The claim asserted here by the plaintiff-voters stands on a different footing since they were not parties to the state court proceeding and would not therefore be barred under the doctrines of res judicata or issue preclusion from challenging the constitutionality of § 6-134(2) unless we were to find that their “interests were adequately represented by [the candidates]” and that the candidates were “vested with the authority of representation,” Expert Elec., Inc. v. Levine, 554 F.2d 1227, 1233 (2d Cir.1977). This we cannot do. Although the voters do have some community of interest with the candidates, the relationship is not close enough to be viewed as an authorization by the former to the latter to represent the voters in the legal proceedings in the state courts.

Turning to the merits, a state’s power to engage in “substantial regulation of elections ... if some sort of order, rather than chaos, is to accompany the democratic processes” is recognized. Storer v. Borwn, 415 U.S. 724, 730, 94 S.Ct. 1274, 39 L.Ed.2d 714 (1974). In general, restrictions that “protect the integrity and reliability of the electoral process” will be upheld if they are reasonable and non-discriminatory. Anderson v. Celebrezze, 460 U.S. 780, 788 n. 9, 103 S.Ct. 1564, 1570 n. 9, 75 L.Ed.2d 547 (1983). However,

“Constitutional challenges to specific provisions of a State’s election laws therefore cannot be resolved by any ‘litmus-paper test’ that will separate valid from invalid restrictions. Storer, supra, [415 U.S.] at 730 [94 S.Ct. at 1279]. Instead, a court must resolve such a challenge by an analytical process that parallels its work in ordinary litigation. It must first consider the character and magnitude of the asserted injury to the rights protected by the First and Fourteenth Amendments that the plaintiff seeks to vindicate. It then must identify and evaluate the precise interests put forward by the State as justifications for the burden imposed by its rule. In passing judgment, the Court must not only determine the legitimacy and strength of each of those interests, it also must consider the extent to which those interests make it necessary to burden the plaintiffs rights. Only after weighing all these factors is the reviewing court in a position to decide whether the challenged provision is unconstitutional.” Id., 460 U.S. at 789,103 S.Ct. at 1570.

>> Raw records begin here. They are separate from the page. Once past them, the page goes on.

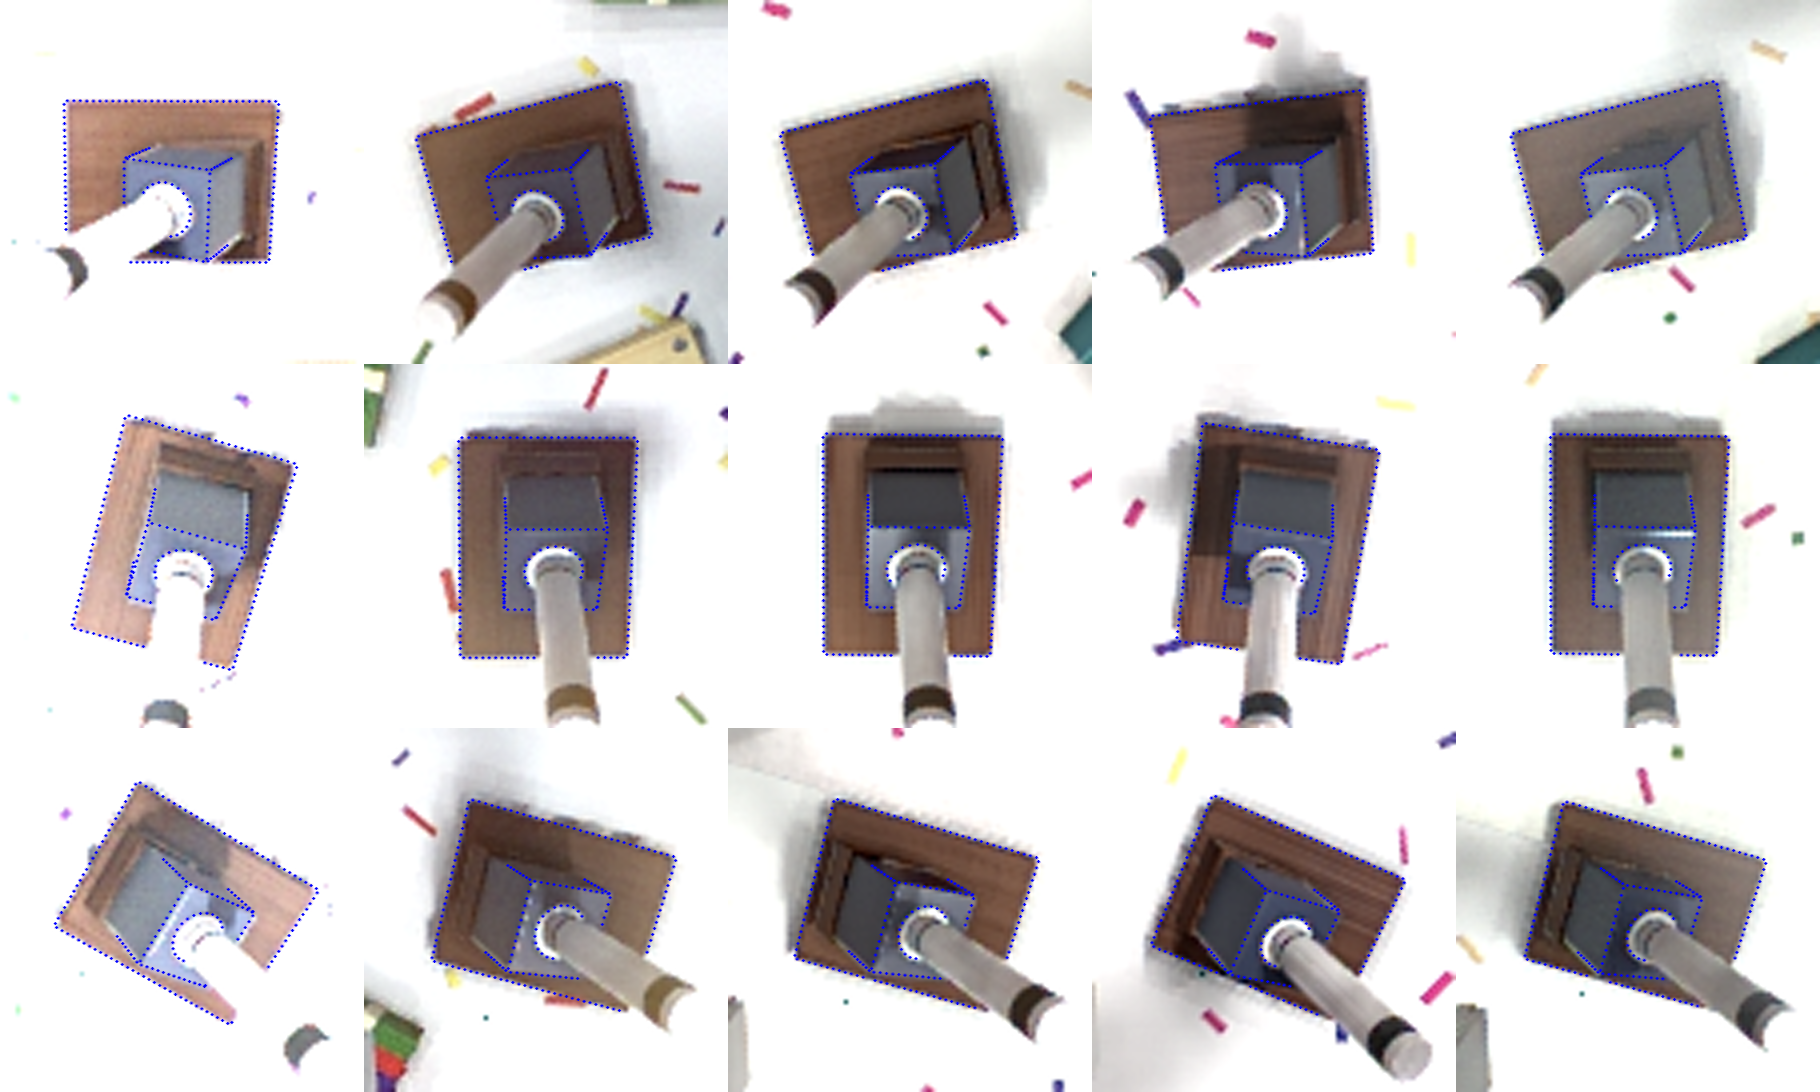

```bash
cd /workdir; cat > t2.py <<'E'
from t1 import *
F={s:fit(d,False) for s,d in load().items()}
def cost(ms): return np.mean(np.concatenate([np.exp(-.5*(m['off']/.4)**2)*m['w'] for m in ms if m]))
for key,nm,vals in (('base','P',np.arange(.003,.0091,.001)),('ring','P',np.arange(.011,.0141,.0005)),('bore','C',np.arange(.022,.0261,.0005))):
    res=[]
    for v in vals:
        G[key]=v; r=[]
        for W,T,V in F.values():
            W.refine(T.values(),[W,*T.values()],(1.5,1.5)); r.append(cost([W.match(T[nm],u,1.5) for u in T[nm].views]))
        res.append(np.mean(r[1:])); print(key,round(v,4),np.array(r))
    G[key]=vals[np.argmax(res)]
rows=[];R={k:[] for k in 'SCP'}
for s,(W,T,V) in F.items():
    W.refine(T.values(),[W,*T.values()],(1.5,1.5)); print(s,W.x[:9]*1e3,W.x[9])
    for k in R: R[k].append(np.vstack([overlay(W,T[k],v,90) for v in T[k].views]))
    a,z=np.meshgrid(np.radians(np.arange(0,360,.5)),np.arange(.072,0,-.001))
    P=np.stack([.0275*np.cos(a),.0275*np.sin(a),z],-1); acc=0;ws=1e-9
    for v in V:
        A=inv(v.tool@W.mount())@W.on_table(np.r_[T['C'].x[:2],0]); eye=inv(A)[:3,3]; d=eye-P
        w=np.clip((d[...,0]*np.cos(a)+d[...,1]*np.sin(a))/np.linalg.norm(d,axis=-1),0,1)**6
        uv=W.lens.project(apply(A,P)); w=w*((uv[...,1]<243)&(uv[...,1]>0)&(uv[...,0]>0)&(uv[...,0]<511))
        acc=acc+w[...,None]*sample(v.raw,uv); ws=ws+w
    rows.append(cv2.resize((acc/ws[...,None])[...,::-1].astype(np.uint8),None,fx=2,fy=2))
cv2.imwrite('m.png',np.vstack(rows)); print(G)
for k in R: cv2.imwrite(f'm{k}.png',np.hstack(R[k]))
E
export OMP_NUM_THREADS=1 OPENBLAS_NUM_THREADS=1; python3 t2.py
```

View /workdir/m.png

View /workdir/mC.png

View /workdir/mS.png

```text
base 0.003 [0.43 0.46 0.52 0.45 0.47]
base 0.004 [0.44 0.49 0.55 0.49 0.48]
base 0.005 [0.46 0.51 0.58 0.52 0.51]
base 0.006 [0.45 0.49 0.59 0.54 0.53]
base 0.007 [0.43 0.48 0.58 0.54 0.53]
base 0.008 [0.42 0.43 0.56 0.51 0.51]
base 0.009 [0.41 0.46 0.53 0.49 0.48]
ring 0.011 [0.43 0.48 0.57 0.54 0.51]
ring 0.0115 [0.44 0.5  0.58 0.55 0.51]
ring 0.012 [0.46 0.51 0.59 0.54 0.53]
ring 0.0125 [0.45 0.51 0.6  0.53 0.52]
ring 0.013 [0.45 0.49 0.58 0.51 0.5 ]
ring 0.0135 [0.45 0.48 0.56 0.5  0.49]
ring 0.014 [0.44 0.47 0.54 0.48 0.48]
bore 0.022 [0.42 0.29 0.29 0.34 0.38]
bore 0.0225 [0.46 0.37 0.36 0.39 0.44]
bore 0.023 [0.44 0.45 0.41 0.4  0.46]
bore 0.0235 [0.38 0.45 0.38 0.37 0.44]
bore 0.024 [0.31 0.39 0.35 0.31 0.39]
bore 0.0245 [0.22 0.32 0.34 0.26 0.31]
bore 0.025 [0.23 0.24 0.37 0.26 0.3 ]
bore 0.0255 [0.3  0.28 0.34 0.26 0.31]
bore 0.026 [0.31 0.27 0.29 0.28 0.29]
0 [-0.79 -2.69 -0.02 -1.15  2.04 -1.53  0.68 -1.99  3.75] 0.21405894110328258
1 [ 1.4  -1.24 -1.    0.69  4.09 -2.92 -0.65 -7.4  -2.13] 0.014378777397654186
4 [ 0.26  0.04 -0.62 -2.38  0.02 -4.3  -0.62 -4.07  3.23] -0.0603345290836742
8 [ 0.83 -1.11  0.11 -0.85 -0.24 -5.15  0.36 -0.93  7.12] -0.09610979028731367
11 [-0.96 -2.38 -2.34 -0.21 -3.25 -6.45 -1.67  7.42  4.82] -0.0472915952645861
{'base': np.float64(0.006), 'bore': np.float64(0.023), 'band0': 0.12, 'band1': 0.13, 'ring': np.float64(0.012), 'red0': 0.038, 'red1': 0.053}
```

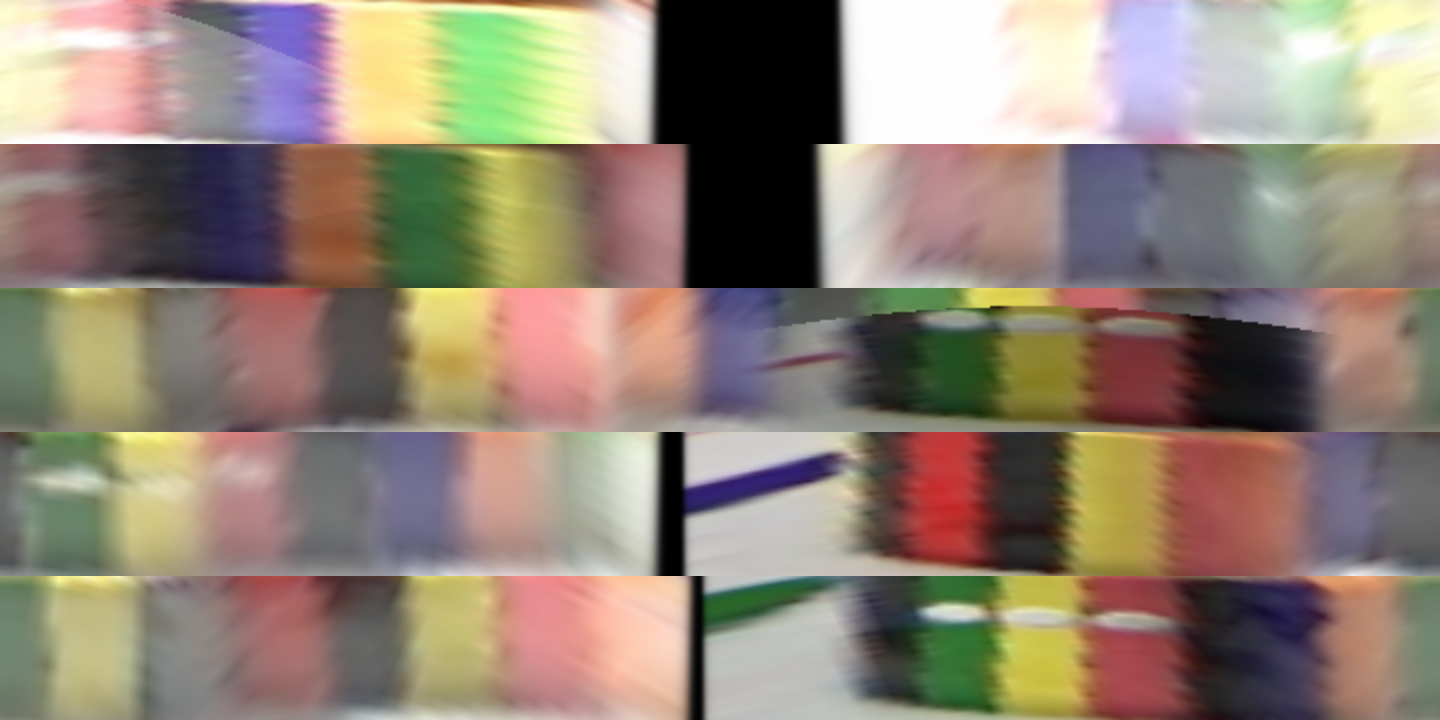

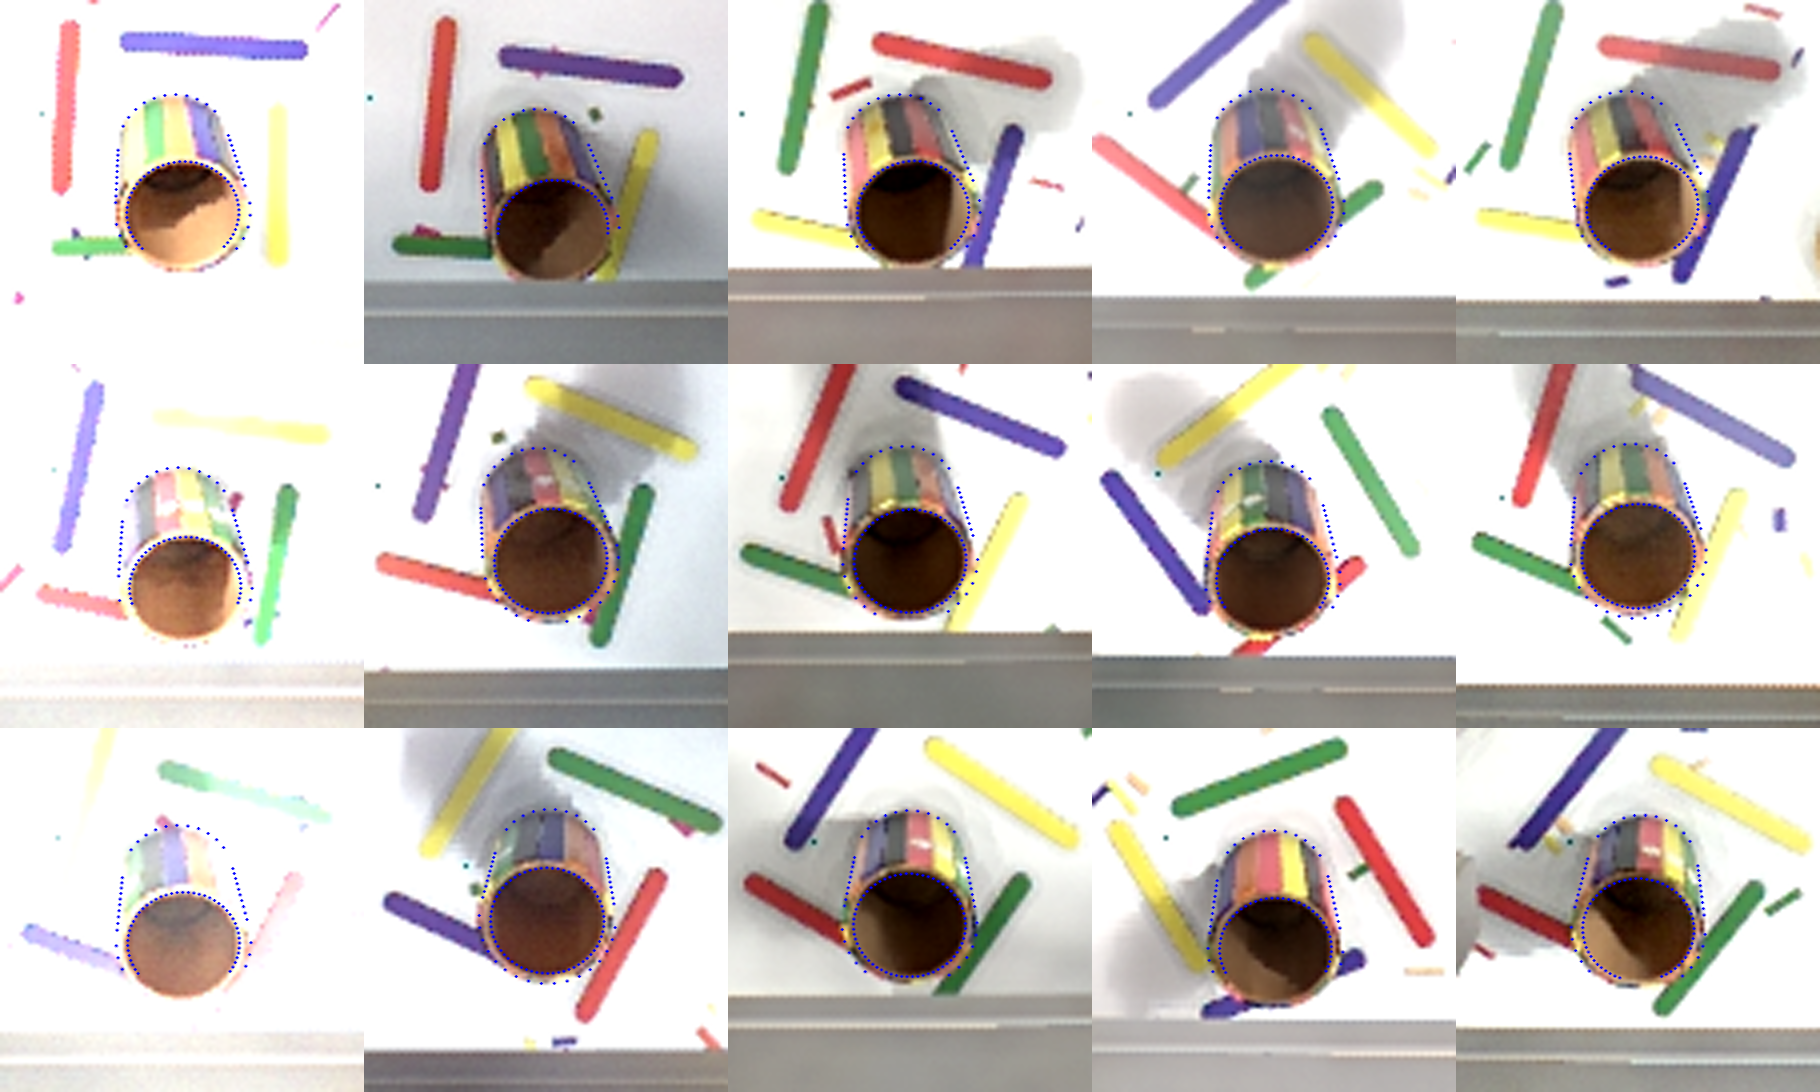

Applying the foregoing standards to the present case, it is beyond dispute that the voters’ First Amendment interest, the ability to vote for candidates of their choice, is weighty. On the other hand, the State’s justifications for enactment of § 6-134(2) are also of prime importance: protection against fraudulent designating petitions and expedition of the processing of petitions. Absent the threat of a heavy penalty for non-compliance, i.e., invalidation of a joint petition, candidates would have an incentive to combine signatures in support of unpopular candidates with those in support of popular ones and by not disclosing the candidate for whom each petitioner signed, conceal the unpopular candidate’s lack of the required number of signatures. The failure of a joint designating petition to state on its cover sheet the number of signatures for each candidate and the pages on which they are to be found can also increase the burden on election officials by forcing them to go through the petition, signature by signature, to verify whether each candidate has the number *61of signatures entitling him or her to be placed on the ballot, and thus delay and impede efficient processing of petitions.

The burden imposed on the candidates by § 6-134(2), on the other hand, is miniscule. It is undisputed that compliance does not present a problem. The requirements of the statute, as interpreted in 1985 by the New York Court of Appeals in Pecoraro v. Mahoney, supra, are clear and free from any vagueness. Pecoraro, moreover, put the candidates on notice of the importance of the cover sheet requirement and the stringency of the penalty for failure to comply. The candidates’ lack of fraudulent intent in the present case does not justify an exception from a rule of general application.

Our application of the Anderson standards and weighing of the respective interests of the parties satisfies us that § 6-134(2) represents a reasonable regulation within constitutional bounds. We accordingly adhere to our denial of a stay and injunction pending appeal.